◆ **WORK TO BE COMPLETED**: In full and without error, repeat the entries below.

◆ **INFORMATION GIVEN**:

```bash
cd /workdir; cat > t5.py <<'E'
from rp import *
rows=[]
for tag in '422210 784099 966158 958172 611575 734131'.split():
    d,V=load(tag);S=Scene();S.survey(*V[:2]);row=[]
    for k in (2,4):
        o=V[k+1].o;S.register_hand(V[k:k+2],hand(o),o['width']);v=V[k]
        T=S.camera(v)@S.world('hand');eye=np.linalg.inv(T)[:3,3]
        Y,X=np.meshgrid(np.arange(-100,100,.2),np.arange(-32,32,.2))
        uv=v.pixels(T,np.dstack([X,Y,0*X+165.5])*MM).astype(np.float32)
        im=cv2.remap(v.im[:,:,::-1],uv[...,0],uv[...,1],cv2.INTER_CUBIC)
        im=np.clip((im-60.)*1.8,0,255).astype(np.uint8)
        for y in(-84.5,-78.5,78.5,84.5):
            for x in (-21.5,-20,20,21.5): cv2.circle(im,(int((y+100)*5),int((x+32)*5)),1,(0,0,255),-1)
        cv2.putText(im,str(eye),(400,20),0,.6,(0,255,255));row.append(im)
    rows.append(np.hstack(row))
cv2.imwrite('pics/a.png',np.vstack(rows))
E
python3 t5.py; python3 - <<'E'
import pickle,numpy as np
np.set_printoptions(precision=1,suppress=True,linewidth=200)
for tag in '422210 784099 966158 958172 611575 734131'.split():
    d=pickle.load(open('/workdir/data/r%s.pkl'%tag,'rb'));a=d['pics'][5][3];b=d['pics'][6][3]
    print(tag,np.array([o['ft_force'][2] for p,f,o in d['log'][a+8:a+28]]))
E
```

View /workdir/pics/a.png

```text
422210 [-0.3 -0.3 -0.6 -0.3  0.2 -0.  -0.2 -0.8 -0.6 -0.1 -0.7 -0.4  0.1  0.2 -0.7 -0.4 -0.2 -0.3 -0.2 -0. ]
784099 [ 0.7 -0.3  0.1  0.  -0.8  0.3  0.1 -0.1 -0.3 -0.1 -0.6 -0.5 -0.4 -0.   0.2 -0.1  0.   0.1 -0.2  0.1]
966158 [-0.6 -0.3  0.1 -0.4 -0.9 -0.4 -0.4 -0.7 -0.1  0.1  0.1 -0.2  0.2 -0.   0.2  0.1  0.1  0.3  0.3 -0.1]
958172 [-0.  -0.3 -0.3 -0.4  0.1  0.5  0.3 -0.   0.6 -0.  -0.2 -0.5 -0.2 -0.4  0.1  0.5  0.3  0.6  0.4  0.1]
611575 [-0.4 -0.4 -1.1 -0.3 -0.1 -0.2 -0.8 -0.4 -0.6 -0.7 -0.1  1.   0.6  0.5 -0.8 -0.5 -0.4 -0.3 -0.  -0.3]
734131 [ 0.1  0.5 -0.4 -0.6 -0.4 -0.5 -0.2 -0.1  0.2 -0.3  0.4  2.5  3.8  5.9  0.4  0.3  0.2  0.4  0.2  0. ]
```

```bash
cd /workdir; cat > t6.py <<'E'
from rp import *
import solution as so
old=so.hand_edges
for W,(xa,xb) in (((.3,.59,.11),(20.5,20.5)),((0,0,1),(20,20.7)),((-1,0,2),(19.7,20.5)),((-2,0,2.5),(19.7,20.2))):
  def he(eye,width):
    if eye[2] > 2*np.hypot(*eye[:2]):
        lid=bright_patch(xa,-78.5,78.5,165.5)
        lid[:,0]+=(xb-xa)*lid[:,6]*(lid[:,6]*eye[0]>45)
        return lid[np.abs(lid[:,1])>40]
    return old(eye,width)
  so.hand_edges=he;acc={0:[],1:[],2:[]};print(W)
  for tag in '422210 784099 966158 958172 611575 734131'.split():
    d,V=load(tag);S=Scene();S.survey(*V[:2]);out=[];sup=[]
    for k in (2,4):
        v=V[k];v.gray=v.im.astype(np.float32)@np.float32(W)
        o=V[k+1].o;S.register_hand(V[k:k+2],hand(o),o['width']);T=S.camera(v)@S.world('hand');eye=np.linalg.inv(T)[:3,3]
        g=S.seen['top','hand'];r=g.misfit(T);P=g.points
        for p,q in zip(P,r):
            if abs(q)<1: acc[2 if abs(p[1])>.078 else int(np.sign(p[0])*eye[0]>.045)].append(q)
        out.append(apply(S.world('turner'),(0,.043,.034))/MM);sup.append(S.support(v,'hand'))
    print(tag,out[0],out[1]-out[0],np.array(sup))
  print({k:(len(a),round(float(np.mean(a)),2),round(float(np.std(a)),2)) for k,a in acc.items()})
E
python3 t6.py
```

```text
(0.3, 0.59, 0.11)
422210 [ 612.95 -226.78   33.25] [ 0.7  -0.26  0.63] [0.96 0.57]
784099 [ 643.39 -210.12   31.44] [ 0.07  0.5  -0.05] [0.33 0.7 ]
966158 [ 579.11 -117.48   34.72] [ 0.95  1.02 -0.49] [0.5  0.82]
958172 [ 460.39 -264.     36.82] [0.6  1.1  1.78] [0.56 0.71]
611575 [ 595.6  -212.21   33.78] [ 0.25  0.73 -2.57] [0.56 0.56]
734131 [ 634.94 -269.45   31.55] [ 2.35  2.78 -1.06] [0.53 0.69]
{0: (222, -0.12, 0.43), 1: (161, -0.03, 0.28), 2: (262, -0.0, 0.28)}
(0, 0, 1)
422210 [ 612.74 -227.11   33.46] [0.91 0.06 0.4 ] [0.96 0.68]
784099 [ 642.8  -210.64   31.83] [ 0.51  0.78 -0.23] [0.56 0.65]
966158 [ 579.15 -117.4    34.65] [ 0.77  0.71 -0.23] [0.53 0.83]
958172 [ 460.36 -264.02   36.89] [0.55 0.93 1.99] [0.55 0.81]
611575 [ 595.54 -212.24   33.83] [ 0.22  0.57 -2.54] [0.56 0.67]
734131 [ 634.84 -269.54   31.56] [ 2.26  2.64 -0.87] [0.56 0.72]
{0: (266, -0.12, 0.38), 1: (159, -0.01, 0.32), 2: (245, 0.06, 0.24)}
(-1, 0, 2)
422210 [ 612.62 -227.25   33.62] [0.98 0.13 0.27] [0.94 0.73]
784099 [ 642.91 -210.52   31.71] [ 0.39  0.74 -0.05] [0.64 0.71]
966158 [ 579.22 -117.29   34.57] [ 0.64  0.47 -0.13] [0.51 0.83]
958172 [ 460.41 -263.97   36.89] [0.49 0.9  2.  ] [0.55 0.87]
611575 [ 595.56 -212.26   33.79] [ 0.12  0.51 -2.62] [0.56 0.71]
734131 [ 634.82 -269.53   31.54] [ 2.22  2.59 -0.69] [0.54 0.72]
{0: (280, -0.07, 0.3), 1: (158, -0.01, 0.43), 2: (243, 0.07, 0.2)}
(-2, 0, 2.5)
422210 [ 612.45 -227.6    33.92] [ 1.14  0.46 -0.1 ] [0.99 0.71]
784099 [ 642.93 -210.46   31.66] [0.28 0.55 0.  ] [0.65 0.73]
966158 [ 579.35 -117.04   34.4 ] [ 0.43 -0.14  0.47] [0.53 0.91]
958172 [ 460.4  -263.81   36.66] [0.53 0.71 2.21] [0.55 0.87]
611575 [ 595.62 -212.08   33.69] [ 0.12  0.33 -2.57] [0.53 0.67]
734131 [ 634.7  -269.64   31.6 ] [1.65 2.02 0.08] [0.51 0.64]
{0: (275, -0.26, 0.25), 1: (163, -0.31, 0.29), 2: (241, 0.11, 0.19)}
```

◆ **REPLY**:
```bash
cd /workdir; cat > t5.py <<'E'
from rp import *
rows=[]
for tag in '422210 784099 966158 958172 611575 734131'.split():
    d,V=load(tag);S=Scene();S.survey(*V[:2]);row=[]
    for k in (2,4):
        o=V[k+1].o;S.register_hand(V[k:k+2],hand(o),o['width']);v=V[k]
        T=S.camera(v)@S.world('hand');eye=np.linalg.inv(T)[:3,3]
        Y,X=np.meshgrid(np.arange(-100,100,.2),np.arange(-32,32,.2))
        uv=v.pixels(T,np.dstack([X,Y,0*X+165.5])*MM).astype(np.float32)
        im=cv2.remap(v.im[:,:,::-1],uv[...,0],uv[...,1],cv2.INTER_CUBIC)
        im=np.clip((im-60.)*1.8,0,255).astype(np.uint8)
        for y in(-84.5,-78.5,78.5,84.5):
            for x in (-21.5,-20,20,21.5): cv2.circle(im,(int((y+100)*5),int((x+32)*5)),1,(0,0,255),-1)
        cv2.putText(im,str(eye),(400,20),0,.6,(0,255,255));row.append(im)
    rows.append(np.hstack(row))
cv2.imwrite('pics/a.png',np.vstack(rows))
E
python3 t5.py; python3 - <<'E'
import pickle,numpy as np
np.set_printoptions(precision=1,suppress=True,linewidth=200)
for tag in '422210 784099 966158 958172 611575 734131'.split():
    d=pickle.load(open('/workdir/data/r%s.pkl'%tag,'rb'));a=d['pics'][5][3];b=d['pics'][6][3]
    print(tag,np.array([o['ft_force'][2] for p,f,o in d['log'][a+8:a+28]]))
E
```

View /workdir/pics/a.png

```text
422210 [-0.3 -0.3 -0.6 -0.3  0.2 -0.  -0.2 -0.8 -0.6 -0.1 -0.7 -0.4  0.1  0.2 -0.7 -0.4 -0.2 -0.3 -0.2 -0. ]
784099 [ 0.7 -0.3  0.1  0.  -0.8  0.3  0.1 -0.1 -0.3 -0.1 -0.6 -0.5 -0.4 -0.   0.2 -0.1  0.   0.1 -0.2  0.1]
966158 [-0.6 -0.3  0.1 -0.4 -0.9 -0.4 -0.4 -0.7 -0.1  0.1  0.1 -0.2  0.2 -0.   0.2  0.1  0.1  0.3  0.3 -0.1]
958172 [-0.  -0.3 -0.3 -0.4  0.1  0.5  0.3 -0.   0.6 -0.  -0.2 -0.5 -0.2 -0.4  0.1  0.5  0.3  0.6  0.4  0.1]
611575 [-0.4 -0.4 -1.1 -0.3 -0.1 -0.2 -0.8 -0.4 -0.6 -0.7 -0.1  1.   0.6  0.5 -0.8 -0.5 -0.4 -0.3 -0.  -0.3]
734131 [ 0.1  0.5 -0.4 -0.6 -0.4 -0.5 -0.2 -0.1  0.2 -0.3  0.4  2.5  3.8  5.9  0.4  0.3  0.2  0.4  0.2  0. ]
```

```bash
cd /workdir; cat > t6.py <<'E'
from rp import *
import solution as so
old=so.hand_edges
for W,(xa,xb) in (((.3,.59,.11),(20.5,20.5)),((0,0,1),(20,20.7)),((-1,0,2),(19.7,20.5)),((-2,0,2.5),(19.7,20.2))):
  def he(eye,width):
    if eye[2] > 2*np.hypot(*eye[:2]):
        lid=bright_patch(xa,-78.5,78.5,165.5)
        lid[:,0]+=(xb-xa)*lid[:,6]*(lid[:,6]*eye[0]>45)
        return lid[np.abs(lid[:,1])>40]
    return old(eye,width)
  so.hand_edges=he;acc={0:[],1:[],2:[]};print(W)
  for tag in '422210 784099 966158 958172 611575 734131'.split():
    d,V=load(tag);S=Scene();S.survey(*V[:2]);out=[];sup=[]
    for k in (2,4):
        v=V[k];v.gray=v.im.astype(np.float32)@np.float32(W)
        o=V[k+1].o;S.register_hand(V[k:k+2],hand(o),o['width']);T=S.camera(v)@S.world('hand');eye=np.linalg.inv(T)[:3,3]
        g=S.seen['top','hand'];r=g.misfit(T);P=g.points
        for p,q in zip(P,r):
            if abs(q)<1: acc[2 if abs(p[1])>.078 else int(np.sign(p[0])*eye[0]>.045)].append(q)
        out.append(apply(S.world('turner'),(0,.043,.034))/MM);sup.append(S.support(v,'hand'))
    print(tag,out[0],out[1]-out[0],np.array(sup))
  print({k:(len(a),round(float(np.mean(a)),2),round(float(np.std(a)),2)) for k,a in acc.items()})
E
python3 t6.py
```

```text
(0.3, 0.59, 0.11)
422210 [ 612.95 -226.78   33.25] [ 0.7  -0.26  0.63] [0.96 0.57]
784099 [ 643.39 -210.12   31.44] [ 0.07  0.5  -0.05] [0.33 0.7 ]
966158 [ 579.11 -117.48   34.72] [ 0.95  1.02 -0.49] [0.5  0.82]
958172 [ 460.39 -264.     36.82] [0.6  1.1  1.78] [0.56 0.71]
611575 [ 595.6  -212.21   33.78] [ 0.25  0.73 -2.57] [0.56 0.56]
734131 [ 634.94 -269.45   31.55] [ 2.35  2.78 -1.06] [0.53 0.69]
{0: (222, -0.12, 0.43), 1: (161, -0.03, 0.28), 2: (262, -0.0, 0.28)}
(0, 0, 1)
422210 [ 612.74 -227.11   33.46] [0.91 0.06 0.4 ] [0.96 0.68]
784099 [ 642.8  -210.64   31.83] [ 0.51  0.78 -0.23] [0.56 0.65]
966158 [ 579.15 -117.4    34.65] [ 0.77  0.71 -0.23] [0.53 0.83]
958172 [ 460.36 -264.02   36.89] [0.55 0.93 1.99] [0.55 0.81]
611575 [ 595.54 -212.24   33.83] [ 0.22  0.57 -2.54] [0.56 0.67]
734131 [ 634.84 -269.54   31.56] [ 2.26  2.64 -0.87] [0.56 0.72]
{0: (266, -0.12, 0.38), 1: (159, -0.01, 0.32), 2: (245, 0.06, 0.24)}
(-1, 0, 2)
422210 [ 612.62 -227.25   33.62] [0.98 0.13 0.27] [0.94 0.73]
784099 [ 642.91 -210.52   31.71] [ 0.39  0.74 -0.05] [0.64 0.71]
966158 [ 579.22 -117.29   34.57] [ 0.64  0.47 -0.13] [0.51 0.83]
958172 [ 460.41 -263.97   36.89] [0.49 0.9  2.  ] [0.55 0.87]
611575 [ 595.56 -212.26   33.79] [ 0.12  0.51 -2.62] [0.56 0.71]
734131 [ 634.82 -269.53   31.54] [ 2.22  2.59 -0.69] [0.54 0.72]
{0: (280, -0.07, 0.3), 1: (158, -0.01, 0.43), 2: (243, 0.07, 0.2)}
(-2, 0, 2.5)
422210 [ 612.45 -227.6    33.92] [ 1.14  0.46 -0.1 ] [0.99 0.71]
784099 [ 642.93 -210.46   31.66] [0.28 0.55 0.  ] [0.65 0.73]
966158 [ 579.35 -117.04   34.4 ] [ 0.43 -0.14  0.47] [0.53 0.91]
958172 [ 460.4  -263.81   36.66] [0.53 0.71 2.21] [0.55 0.87]
611575 [ 595.62 -212.08   33.69] [ 0.12  0.33 -2.57] [0.53 0.67]
734131 [ 634.7  -269.64   31.6 ] [1.65 2.02 0.08] [0.51 0.64]
{0: (275, -0.26, 0.25), 1: (163, -0.31, 0.29), 2: (241, 0.11, 0.19)}
```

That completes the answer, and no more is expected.